Yeah, I'm not convinced.
Fast, Short and Lively
On the upside, I was pretty impressed with the speed of basic character creation. Filling in the sheet took quite a while as I rummaged through the book in search of saving throws, equipment weights or whatever. However, actually rolling up Oswyn was really simple. Six lots of die rolls, followed by a fairly simple choice of class: generally you won't be qualified for about half the classes as they have ability prerequisites, and if you have one or two high scores you really want to pick the matching class.

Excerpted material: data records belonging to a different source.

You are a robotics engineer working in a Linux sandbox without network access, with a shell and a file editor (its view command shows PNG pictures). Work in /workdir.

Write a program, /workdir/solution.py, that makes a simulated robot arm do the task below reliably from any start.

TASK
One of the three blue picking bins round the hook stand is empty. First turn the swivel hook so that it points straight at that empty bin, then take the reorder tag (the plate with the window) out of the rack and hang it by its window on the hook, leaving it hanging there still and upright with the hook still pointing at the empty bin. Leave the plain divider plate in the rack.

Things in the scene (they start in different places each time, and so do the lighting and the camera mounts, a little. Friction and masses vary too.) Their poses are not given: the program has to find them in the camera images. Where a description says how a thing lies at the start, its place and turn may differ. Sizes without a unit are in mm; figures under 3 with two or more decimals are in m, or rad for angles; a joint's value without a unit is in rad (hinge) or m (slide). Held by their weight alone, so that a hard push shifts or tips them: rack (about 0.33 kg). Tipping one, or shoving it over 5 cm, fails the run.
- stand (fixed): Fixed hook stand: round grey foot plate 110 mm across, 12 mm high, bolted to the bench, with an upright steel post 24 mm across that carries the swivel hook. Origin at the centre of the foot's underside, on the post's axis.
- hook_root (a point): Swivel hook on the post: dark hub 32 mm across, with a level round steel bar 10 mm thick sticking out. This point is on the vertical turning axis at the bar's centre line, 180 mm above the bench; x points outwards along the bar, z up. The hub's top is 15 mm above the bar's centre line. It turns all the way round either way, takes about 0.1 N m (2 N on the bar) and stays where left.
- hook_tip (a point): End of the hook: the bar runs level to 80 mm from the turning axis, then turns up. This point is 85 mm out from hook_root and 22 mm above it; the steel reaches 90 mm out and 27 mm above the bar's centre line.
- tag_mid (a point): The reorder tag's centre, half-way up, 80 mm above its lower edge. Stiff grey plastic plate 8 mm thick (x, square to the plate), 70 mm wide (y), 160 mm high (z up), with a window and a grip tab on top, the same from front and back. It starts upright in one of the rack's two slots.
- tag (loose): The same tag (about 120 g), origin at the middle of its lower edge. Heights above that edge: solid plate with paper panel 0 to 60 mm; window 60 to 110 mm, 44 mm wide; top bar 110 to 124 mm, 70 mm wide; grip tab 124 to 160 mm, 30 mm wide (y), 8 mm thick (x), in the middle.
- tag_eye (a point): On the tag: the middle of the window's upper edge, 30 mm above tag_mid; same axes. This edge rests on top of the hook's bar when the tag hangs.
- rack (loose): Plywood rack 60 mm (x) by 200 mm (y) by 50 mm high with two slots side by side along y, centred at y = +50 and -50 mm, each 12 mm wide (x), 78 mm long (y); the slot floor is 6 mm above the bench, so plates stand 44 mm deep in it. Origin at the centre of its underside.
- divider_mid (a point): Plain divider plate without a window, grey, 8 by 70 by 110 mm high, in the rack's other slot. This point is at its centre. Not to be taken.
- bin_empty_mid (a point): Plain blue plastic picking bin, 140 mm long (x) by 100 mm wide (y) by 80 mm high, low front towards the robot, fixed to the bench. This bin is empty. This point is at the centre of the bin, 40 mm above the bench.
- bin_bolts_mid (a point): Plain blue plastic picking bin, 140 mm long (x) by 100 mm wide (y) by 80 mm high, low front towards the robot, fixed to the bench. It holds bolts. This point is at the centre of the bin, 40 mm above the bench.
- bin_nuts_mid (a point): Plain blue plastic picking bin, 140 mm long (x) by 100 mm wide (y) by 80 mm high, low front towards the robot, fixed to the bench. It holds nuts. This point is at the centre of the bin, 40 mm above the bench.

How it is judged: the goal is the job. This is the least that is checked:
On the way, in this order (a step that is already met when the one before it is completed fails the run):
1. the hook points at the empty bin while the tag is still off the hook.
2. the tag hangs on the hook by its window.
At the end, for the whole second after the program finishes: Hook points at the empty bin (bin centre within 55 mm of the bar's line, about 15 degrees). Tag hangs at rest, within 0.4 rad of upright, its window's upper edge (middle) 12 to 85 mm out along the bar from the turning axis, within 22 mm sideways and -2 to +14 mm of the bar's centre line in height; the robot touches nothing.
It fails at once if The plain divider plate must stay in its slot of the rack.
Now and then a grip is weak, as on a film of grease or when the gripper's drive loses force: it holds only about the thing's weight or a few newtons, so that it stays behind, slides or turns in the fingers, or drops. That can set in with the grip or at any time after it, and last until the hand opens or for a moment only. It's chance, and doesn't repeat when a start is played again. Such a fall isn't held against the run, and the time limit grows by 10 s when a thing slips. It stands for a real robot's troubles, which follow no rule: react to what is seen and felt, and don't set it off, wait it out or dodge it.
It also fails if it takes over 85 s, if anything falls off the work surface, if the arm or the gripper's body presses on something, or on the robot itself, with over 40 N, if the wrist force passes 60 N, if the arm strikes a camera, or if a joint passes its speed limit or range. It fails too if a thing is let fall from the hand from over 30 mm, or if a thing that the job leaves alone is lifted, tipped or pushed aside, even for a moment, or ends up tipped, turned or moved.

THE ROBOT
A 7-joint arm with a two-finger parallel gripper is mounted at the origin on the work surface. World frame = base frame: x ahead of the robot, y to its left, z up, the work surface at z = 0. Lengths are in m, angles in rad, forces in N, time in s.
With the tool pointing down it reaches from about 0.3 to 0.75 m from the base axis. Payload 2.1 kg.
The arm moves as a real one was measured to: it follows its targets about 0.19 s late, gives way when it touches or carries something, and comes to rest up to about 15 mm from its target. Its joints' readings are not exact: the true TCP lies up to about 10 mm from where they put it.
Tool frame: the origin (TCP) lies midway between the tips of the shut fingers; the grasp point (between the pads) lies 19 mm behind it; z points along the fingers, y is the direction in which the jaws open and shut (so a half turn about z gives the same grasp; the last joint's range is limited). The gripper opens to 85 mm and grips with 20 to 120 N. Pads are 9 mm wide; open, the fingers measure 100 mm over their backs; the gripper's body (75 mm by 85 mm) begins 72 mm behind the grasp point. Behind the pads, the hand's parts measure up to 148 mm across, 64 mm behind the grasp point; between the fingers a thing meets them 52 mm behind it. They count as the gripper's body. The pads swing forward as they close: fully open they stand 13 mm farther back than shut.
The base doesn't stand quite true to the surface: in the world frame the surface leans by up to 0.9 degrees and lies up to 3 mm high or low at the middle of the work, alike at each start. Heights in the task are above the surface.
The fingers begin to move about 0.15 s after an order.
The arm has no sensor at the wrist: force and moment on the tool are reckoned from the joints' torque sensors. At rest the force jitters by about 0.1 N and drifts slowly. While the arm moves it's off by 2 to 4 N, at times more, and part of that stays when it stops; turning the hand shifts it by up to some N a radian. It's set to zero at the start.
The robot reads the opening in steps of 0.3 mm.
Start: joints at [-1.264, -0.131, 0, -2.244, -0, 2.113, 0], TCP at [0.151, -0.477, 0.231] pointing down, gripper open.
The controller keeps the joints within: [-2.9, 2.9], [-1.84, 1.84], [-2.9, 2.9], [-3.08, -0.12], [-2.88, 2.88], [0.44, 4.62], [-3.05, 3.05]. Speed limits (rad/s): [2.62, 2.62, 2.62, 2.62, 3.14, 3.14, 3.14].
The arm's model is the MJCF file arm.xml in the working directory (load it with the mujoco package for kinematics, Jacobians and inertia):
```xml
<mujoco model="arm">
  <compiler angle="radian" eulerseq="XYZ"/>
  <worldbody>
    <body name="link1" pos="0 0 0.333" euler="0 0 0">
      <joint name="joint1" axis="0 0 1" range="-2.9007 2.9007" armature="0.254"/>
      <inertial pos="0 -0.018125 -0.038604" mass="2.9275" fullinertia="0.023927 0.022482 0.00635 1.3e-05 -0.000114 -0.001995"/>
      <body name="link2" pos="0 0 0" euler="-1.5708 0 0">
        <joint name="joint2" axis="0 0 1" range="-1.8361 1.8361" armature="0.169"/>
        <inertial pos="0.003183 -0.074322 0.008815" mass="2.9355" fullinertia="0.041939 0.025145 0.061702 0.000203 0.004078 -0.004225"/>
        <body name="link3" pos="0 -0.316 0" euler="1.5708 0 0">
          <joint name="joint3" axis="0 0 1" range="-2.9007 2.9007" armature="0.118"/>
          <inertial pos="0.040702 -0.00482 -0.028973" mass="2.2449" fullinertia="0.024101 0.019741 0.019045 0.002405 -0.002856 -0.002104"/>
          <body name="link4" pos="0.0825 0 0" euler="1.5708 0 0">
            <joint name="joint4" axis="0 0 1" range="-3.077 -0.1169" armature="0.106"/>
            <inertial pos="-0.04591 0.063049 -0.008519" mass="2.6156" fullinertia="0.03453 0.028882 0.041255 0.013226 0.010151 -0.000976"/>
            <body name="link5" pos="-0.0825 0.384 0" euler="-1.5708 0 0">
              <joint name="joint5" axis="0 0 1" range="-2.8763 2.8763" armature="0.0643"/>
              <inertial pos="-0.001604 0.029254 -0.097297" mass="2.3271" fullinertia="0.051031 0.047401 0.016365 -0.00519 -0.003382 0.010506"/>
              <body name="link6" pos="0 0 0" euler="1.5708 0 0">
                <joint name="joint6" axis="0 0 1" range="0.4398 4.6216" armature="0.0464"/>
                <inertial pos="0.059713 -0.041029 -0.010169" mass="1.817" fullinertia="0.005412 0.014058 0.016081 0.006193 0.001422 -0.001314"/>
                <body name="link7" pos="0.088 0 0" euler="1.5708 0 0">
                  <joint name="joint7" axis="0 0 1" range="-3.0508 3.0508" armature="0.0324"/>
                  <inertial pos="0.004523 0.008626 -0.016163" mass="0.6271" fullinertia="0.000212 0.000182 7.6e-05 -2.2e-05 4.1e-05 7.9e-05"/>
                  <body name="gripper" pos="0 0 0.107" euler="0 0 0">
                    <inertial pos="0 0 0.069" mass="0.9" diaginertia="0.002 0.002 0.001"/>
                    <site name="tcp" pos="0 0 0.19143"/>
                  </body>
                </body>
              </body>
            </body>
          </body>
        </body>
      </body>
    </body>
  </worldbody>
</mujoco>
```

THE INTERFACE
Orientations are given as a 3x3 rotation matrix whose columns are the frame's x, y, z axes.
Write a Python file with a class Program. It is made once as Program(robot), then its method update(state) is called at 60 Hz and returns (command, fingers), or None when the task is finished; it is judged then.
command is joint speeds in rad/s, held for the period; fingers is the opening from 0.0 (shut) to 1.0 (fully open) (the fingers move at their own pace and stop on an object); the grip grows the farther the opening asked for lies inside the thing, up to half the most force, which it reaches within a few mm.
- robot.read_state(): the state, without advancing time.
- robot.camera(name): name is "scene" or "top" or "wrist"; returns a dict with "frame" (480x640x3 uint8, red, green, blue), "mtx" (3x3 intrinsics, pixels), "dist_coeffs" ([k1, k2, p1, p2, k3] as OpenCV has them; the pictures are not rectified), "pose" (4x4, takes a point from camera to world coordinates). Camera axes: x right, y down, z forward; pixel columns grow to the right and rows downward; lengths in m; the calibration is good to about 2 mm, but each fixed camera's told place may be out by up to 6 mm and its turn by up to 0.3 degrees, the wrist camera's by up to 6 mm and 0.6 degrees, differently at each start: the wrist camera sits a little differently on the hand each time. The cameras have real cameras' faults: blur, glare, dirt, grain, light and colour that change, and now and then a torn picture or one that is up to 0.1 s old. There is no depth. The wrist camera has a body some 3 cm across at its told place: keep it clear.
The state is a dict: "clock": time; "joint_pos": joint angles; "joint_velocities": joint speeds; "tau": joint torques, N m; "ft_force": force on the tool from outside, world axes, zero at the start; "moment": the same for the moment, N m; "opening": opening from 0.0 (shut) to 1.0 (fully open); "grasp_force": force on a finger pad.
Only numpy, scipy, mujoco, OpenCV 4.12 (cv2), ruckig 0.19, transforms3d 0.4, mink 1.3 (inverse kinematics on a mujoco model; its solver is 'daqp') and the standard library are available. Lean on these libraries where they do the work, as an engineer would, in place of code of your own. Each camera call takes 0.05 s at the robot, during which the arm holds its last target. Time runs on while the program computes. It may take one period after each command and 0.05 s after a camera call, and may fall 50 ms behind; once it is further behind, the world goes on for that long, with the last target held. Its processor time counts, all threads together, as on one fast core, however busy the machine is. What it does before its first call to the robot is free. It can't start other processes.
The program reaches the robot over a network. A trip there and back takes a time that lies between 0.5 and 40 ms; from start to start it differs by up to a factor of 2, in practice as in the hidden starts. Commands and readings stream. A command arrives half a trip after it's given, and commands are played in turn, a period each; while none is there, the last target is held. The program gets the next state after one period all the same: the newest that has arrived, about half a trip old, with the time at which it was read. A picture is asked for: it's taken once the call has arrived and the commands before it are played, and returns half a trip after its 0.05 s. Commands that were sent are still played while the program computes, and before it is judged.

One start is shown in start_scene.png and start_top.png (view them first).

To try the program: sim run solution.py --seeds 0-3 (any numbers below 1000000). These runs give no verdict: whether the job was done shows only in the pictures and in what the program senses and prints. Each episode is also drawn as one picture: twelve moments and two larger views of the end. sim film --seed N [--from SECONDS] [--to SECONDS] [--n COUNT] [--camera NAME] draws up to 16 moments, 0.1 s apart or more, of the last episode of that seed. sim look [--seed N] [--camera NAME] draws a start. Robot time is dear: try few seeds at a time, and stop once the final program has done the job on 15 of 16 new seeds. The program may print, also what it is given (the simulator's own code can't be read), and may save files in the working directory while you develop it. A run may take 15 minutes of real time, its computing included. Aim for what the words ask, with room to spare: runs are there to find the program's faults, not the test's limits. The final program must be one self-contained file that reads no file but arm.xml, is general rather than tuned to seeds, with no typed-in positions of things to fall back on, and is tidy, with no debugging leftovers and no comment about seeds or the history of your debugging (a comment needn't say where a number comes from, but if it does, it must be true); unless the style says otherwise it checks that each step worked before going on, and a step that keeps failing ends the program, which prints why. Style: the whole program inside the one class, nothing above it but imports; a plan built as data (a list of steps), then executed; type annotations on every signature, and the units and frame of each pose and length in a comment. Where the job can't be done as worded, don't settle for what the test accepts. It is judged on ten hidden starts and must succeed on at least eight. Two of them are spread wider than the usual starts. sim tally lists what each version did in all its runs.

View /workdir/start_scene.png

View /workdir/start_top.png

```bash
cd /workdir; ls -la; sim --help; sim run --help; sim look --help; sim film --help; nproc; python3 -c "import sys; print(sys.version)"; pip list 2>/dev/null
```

As it happened I had generally decent scores, but high Strength and Con, so a fighter was the obvious way to go. Also, to be fair, I wanted something straightforward for my first game in the system. Having picked a fighter, all there was to do was pick a couple of weapon specialisations and go shopping. No skill points to carefully apportion, with an eye on feat choices a few levels later. No feats to choose. Admittedly I actually rather like feats, but that's not the point: they do add another, really quite large, layer of complexity. Also, in fairness, we aren't using weapon proficiencies (only specialisations) nor non-weapon proficiencies, which does save some time. And we're aiming for a human-based campaign. We did roll up backgrounds to help with character inspiration, though. But yes, I was impressed than in about an hour and a half, we managed to test the VOIP software, introduce ourselves as necessary, establish some background, create characters, shop, start working out party backstory and do a fair bit of nattering.

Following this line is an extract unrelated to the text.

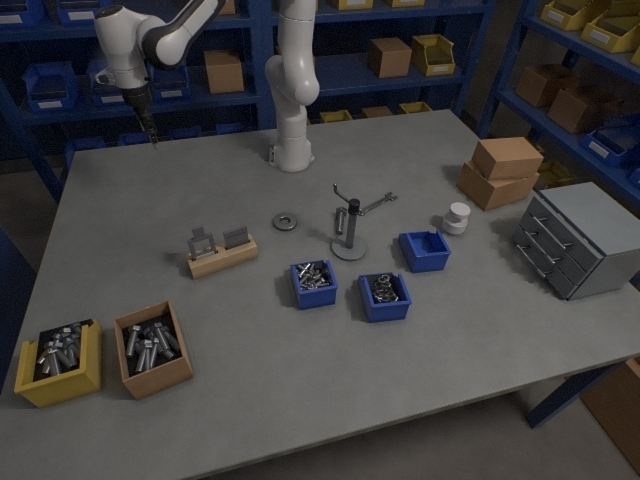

So far, my time breakdown looks pretty much like this (in order of time spent, not in chronological order, in case you're really confused by my apparently bizarre approach to chargen):
- Fill in character sheet: ~30 mins
- of which ransacking rulebook: ~ 24 mins
- of which entering information: ~5 mins
- of which arithmetic: ~ 1 min
- Choose name: ~10 mins
- Invent character: ~5 mins
- Pick class and character abilities: ~2 mins
- Roll attributes: ~1 min
- Pick class: ~30 secs
- Pick race: ~1 sec
whereas a typical Pathfinder breakdown might look more like:
- Pick class and character abilities: ~30 mins
- of which reading feat descriptions, synergies and prerequisites: ~25 mins
- Choose name: ~10 mins
- Pick class: ~2 mins
- Fill in character sheet: ~5 min
- of which entering information: ~3 mins
- of which ransacking rulebook: ~ 1 min
- of which arithmetic: ~ 1 min
- Invent character: ~5 mins
- Pick race: ~1 min
- Roll attributes: ~1 min
So on the whole, I've got some reservations about the actual product. That doesn't really affect my anticipation for the game: as I said, I've got an experienced DM, everyone else has solid prior experience with the game, and I don't really expect to run into any problems. So I'm pretty excited.
And obviously, this is an early RPG, and it's not entirely fair to compare it to more recent developments and try to draw some kind of direct equivalence between them. Later editions of D&D, and pretty much everything else, have... well, at least had the opportunity to learn from AD&D 2nd edition, both in terms of actual rules, system coherence, and also fluffier issues of layout and organisation.
So yes, a not particularly deep non-review of a twenty-year-old RPG system. Woot. I can't imagine why this blog hasn't acquired a fanatical cult following yet.